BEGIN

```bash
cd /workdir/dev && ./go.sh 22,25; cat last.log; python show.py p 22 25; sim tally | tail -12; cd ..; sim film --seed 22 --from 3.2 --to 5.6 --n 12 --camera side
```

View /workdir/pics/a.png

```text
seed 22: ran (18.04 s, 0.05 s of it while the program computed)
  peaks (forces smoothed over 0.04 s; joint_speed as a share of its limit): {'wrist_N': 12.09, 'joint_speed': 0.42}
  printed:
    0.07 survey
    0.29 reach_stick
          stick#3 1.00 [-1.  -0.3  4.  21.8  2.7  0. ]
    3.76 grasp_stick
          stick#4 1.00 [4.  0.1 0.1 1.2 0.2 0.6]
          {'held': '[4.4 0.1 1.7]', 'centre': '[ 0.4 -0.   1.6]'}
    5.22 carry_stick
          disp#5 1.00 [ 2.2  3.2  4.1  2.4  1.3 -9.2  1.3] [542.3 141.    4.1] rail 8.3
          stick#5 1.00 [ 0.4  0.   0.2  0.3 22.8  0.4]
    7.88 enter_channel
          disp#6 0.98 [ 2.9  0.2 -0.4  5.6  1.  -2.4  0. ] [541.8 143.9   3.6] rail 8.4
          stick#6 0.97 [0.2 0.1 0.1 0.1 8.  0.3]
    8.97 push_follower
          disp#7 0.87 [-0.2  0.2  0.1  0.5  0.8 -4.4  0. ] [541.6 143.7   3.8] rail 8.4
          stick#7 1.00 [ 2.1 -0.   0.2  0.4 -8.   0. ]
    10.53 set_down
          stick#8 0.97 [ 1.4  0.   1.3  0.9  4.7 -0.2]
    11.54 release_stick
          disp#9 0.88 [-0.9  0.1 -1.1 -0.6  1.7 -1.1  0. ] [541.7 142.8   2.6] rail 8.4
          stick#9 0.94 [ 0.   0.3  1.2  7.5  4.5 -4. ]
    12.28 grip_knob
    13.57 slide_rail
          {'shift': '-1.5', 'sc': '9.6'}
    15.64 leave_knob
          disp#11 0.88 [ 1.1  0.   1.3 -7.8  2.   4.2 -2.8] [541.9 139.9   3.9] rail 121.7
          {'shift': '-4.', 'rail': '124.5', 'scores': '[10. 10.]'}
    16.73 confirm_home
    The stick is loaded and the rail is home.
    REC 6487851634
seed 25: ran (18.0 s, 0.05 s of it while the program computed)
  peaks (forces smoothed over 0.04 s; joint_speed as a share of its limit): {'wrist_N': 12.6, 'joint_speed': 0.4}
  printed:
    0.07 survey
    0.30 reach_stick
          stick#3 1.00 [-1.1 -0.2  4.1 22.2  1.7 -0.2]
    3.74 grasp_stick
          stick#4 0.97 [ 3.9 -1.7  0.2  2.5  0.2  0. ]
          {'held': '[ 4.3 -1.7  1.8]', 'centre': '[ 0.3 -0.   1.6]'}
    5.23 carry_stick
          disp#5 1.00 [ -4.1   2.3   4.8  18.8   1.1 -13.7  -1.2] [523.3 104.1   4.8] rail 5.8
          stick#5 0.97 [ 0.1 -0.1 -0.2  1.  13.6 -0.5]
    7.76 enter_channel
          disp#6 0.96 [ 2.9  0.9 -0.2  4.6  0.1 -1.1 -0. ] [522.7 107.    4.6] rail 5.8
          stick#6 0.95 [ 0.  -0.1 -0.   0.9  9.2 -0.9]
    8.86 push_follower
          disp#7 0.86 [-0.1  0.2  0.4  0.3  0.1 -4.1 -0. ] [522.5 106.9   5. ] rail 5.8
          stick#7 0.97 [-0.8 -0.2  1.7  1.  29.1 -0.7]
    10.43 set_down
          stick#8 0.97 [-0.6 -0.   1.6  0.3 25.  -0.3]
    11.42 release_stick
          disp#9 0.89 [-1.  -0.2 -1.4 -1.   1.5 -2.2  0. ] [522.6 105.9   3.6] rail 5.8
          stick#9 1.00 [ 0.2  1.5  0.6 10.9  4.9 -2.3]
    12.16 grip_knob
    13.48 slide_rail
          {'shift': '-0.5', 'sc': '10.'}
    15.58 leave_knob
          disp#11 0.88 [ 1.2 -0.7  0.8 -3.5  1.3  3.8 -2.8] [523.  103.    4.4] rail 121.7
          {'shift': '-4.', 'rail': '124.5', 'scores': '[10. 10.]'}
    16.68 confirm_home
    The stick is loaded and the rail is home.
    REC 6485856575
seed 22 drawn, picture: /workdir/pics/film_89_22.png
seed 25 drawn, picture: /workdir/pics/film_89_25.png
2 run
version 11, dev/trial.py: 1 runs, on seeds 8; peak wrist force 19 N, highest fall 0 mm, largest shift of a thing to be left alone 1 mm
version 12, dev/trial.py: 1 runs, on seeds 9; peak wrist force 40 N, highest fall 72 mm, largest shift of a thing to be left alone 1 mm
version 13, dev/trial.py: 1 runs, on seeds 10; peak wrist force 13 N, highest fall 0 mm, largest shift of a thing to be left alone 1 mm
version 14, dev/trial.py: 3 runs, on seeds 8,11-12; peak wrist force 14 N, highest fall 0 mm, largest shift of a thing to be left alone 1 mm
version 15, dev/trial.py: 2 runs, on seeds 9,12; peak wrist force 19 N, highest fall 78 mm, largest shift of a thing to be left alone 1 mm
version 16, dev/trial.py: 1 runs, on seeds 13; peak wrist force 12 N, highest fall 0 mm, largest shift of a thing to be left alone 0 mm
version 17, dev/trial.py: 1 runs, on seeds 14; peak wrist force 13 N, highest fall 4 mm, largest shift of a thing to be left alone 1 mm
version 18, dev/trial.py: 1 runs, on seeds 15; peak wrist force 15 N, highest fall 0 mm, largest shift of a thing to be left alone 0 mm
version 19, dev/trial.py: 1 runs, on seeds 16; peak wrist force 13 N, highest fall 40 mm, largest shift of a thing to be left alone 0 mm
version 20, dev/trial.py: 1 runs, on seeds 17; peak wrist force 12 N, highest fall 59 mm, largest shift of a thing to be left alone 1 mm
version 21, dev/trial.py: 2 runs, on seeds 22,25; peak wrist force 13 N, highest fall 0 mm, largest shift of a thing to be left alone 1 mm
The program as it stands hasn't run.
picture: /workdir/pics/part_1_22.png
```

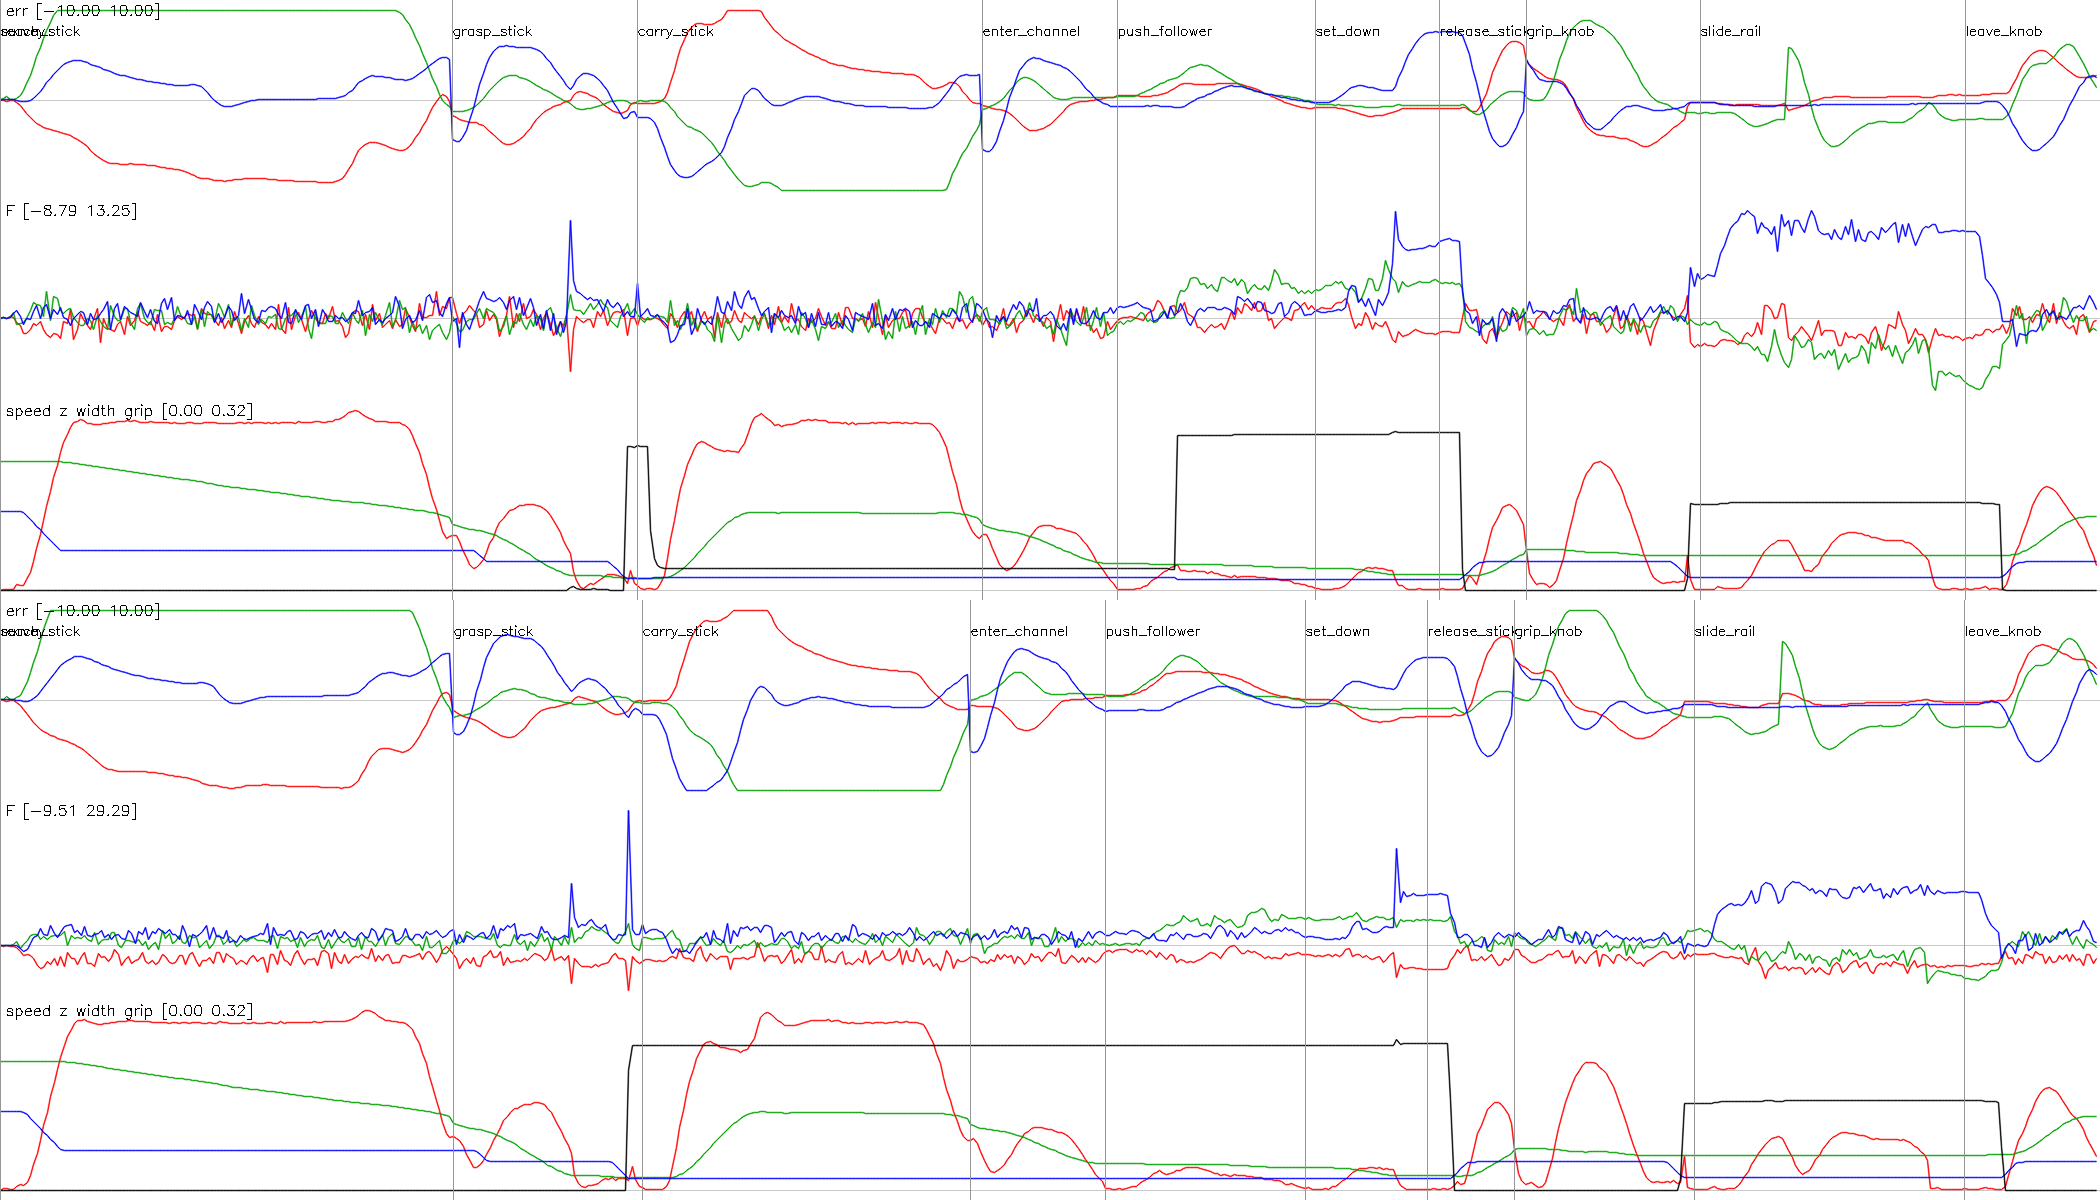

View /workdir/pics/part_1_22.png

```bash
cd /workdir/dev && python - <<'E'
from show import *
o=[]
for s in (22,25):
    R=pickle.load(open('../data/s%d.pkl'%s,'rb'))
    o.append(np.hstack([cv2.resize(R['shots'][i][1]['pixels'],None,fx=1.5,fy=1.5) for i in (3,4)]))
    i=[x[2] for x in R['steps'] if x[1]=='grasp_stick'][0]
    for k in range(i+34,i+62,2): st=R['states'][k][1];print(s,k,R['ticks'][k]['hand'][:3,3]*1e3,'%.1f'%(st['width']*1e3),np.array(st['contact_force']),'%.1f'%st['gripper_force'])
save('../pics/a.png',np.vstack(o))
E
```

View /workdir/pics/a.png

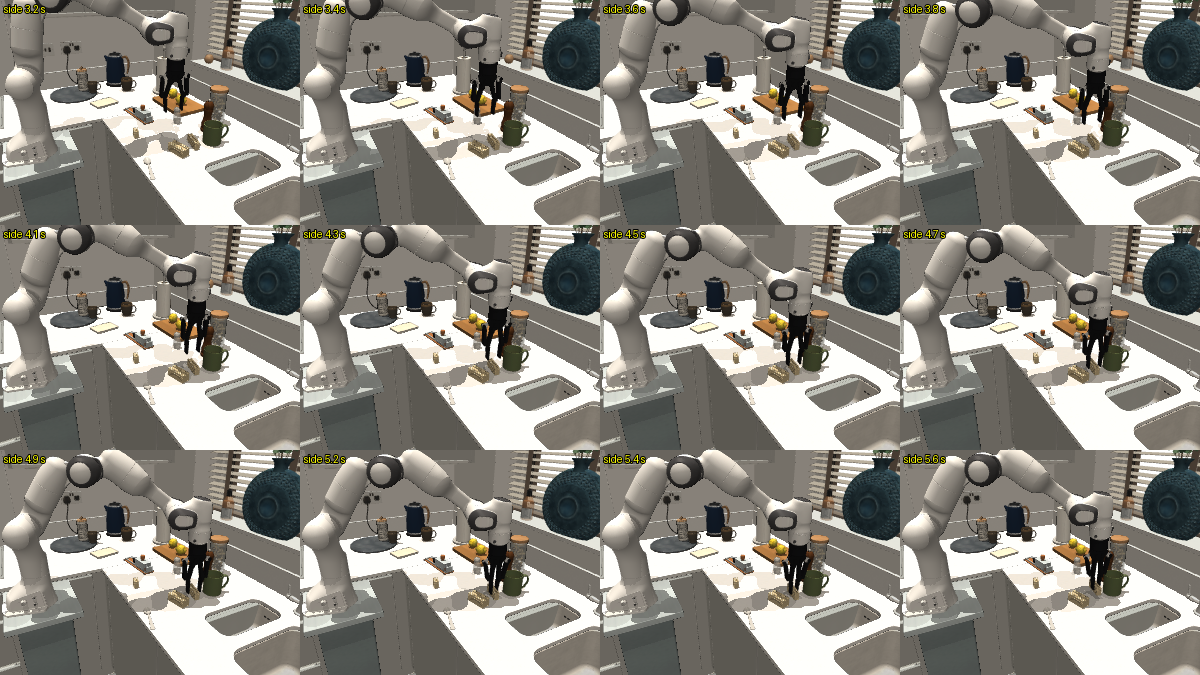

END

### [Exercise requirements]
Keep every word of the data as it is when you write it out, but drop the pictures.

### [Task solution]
```bash
cd /workdir/dev && ./go.sh 22,25; cat last.log; python show.py p 22 25; sim tally | tail -12; cd ..; sim film --seed 22 --from 3.2 --to 5.6 --n 12 --camera side
```

View /workdir/pics/a.png

```text
seed 22: ran (18.04 s, 0.05 s of it while the program computed)
  peaks (forces smoothed over 0.04 s; joint_speed as a share of its limit): {'wrist_N': 12.09, 'joint_speed': 0.42}
  printed:
    0.07 survey
    0.29 reach_stick
          stick#3 1.00 [-1.  -0.3  4.  21.8  2.7  0. ]
    3.76 grasp_stick
          stick#4 1.00 [4.  0.1 0.1 1.2 0.2 0.6]
          {'held': '[4.4 0.1 1.7]', 'centre': '[ 0.4 -0.   1.6]'}
    5.22 carry_stick
          disp#5 1.00 [ 2.2  3.2  4.1  2.4  1.3 -9.2  1.3] [542.3 141.    4.1] rail 8.3
          stick#5 1.00 [ 0.4  0.   0.2  0.3 22.8  0.4]
    7.88 enter_channel
          disp#6 0.98 [ 2.9  0.2 -0.4  5.6  1.  -2.4  0. ] [541.8 143.9   3.6] rail 8.4
          stick#6 0.97 [0.2 0.1 0.1 0.1 8.  0.3]
    8.97 push_follower
          disp#7 0.87 [-0.2  0.2  0.1  0.5  0.8 -4.4  0. ] [541.6 143.7   3.8] rail 8.4
          stick#7 1.00 [ 2.1 -0.   0.2  0.4 -8.   0. ]
    10.53 set_down
          stick#8 0.97 [ 1.4  0.   1.3  0.9  4.7 -0.2]
    11.54 release_stick
          disp#9 0.88 [-0.9  0.1 -1.1 -0.6  1.7 -1.1  0. ] [541.7 142.8   2.6] rail 8.4
          stick#9 0.94 [ 0.   0.3  1.2  7.5  4.5 -4. ]
    12.28 grip_knob
    13.57 slide_rail
          {'shift': '-1.5', 'sc': '9.6'}
    15.64 leave_knob
          disp#11 0.88 [ 1.1  0.   1.3 -7.8  2.   4.2 -2.8] [541.9 139.9   3.9] rail 121.7
          {'shift': '-4.', 'rail': '124.5', 'scores': '[10. 10.]'}
    16.73 confirm_home
    The stick is loaded and the rail is home.
    REC 6487851634
seed 25: ran (18.0 s, 0.05 s of it while the program computed)
  peaks (forces smoothed over 0.04 s; joint_speed as a share of its limit): {'wrist_N': 12.6, 'joint_speed': 0.4}
  printed:
    0.07 survey
    0.30 reach_stick
          stick#3 1.00 [-1.1 -0.2  4.1 22.2  1.7 -0.2]
    3.74 grasp_stick
          stick#4 0.97 [ 3.9 -1.7  0.2  2.5  0.2  0. ]
          {'held': '[ 4.3 -1.7  1.8]', 'centre': '[ 0.3 -0.   1.6]'}
    5.23 carry_stick
          disp#5 1.00 [ -4.1   2.3   4.8  18.8   1.1 -13.7  -1.2] [523.3 104.1   4.8] rail 5.8
          stick#5 0.97 [ 0.1 -0.1 -0.2  1.  13.6 -0.5]
    7.76 enter_channel
          disp#6 0.96 [ 2.9  0.9 -0.2  4.6  0.1 -1.1 -0. ] [522.7 107.    4.6] rail 5.8
          stick#6 0.95 [ 0.  -0.1 -0.   0.9  9.2 -0.9]
    8.86 push_follower
          disp#7 0.86 [-0.1  0.2  0.4  0.3  0.1 -4.1 -0. ] [522.5 106.9   5. ] rail 5.8
          stick#7 0.97 [-0.8 -0.2  1.7  1.  29.1 -0.7]
    10.43 set_down
          stick#8 0.97 [-0.6 -0.   1.6  0.3 25.  -0.3]
    11.42 release_stick
          disp#9 0.89 [-1.  -0.2 -1.4 -1.   1.5 -2.2  0. ] [522.6 105.9   3.6] rail 5.8
          stick#9 1.00 [ 0.2  1.5  0.6 10.9  4.9 -2.3]
    12.16 grip_knob
    13.48 slide_rail
          {'shift': '-0.5', 'sc': '10.'}
    15.58 leave_knob
          disp#11 0.88 [ 1.2 -0.7  0.8 -3.5  1.3  3.8 -2.8] [523.  103.    4.4] rail 121.7
          {'shift': '-4.', 'rail': '124.5', 'scores': '[10. 10.]'}
    16.68 confirm_home
    The stick is loaded and the rail is home.
    REC 6485856575
seed 22 drawn, picture: /workdir/pics/film_89_22.png
seed 25 drawn, picture: /workdir/pics/film_89_25.png
2 run
version 11, dev/trial.py: 1 runs, on seeds 8; peak wrist force 19 N, highest fall 0 mm, largest shift of a thing to be left alone 1 mm
version 12, dev/trial.py: 1 runs, on seeds 9; peak wrist force 40 N, highest fall 72 mm, largest shift of a thing to be left alone 1 mm
version 13, dev/trial.py: 1 runs, on seeds 10; peak wrist force 13 N, highest fall 0 mm, largest shift of a thing to be left alone 1 mm
version 14, dev/trial.py: 3 runs, on seeds 8,11-12; peak wrist force 14 N, highest fall 0 mm, largest shift of a thing to be left alone 1 mm
version 15, dev/trial.py: 2 runs, on seeds 9,12; peak wrist force 19 N, highest fall 78 mm, largest shift of a thing to be left alone 1 mm
version 16, dev/trial.py: 1 runs, on seeds 13; peak wrist force 12 N, highest fall 0 mm, largest shift of a thing to be left alone 0 mm
version 17, dev/trial.py: 1 runs, on seeds 14; peak wrist force 13 N, highest fall 4 mm, largest shift of a thing to be left alone 1 mm
version 18, dev/trial.py: 1 runs, on seeds 15; peak wrist force 15 N, highest fall 0 mm, largest shift of a thing to be left alone 0 mm
version 19, dev/trial.py: 1 runs, on seeds 16; peak wrist force 13 N, highest fall 40 mm, largest shift of a thing to be left alone 0 mm
version 20, dev/trial.py: 1 runs, on seeds 17; peak wrist force 12 N, highest fall 59 mm, largest shift of a thing to be left alone 1 mm
version 21, dev/trial.py: 2 runs, on seeds 22,25; peak wrist force 13 N, highest fall 0 mm, largest shift of a thing to be left alone 1 mm
The program as it stands hasn't run.
picture: /workdir/pics/part_1_22.png
```


View /workdir/pics/part_1_22.png

```bash
cd /workdir/dev && python - <<'E'
from show import *
o=[]
for s in (22,25):
    R=pickle.load(open('../data/s%d.pkl'%s,'rb'))
    o.append(np.hstack([cv2.resize(R['shots'][i][1]['pixels'],None,fx=1.5,fy=1.5) for i in (3,4)]))
    i=[x[2] for x in R['steps'] if x[1]=='grasp_stick'][0]
    for k in range(i+34,i+62,2): st=R['states'][k][1];print(s,k,R['ticks'][k]['hand'][:3,3]*1e3,'%.1f'%(st['width']*1e3),np.array(st['contact_force']),'%.1f'%st['gripper_force'])
save('../pics/a.png',np.vstack(o))
E
```

View /workdir/pics/a.png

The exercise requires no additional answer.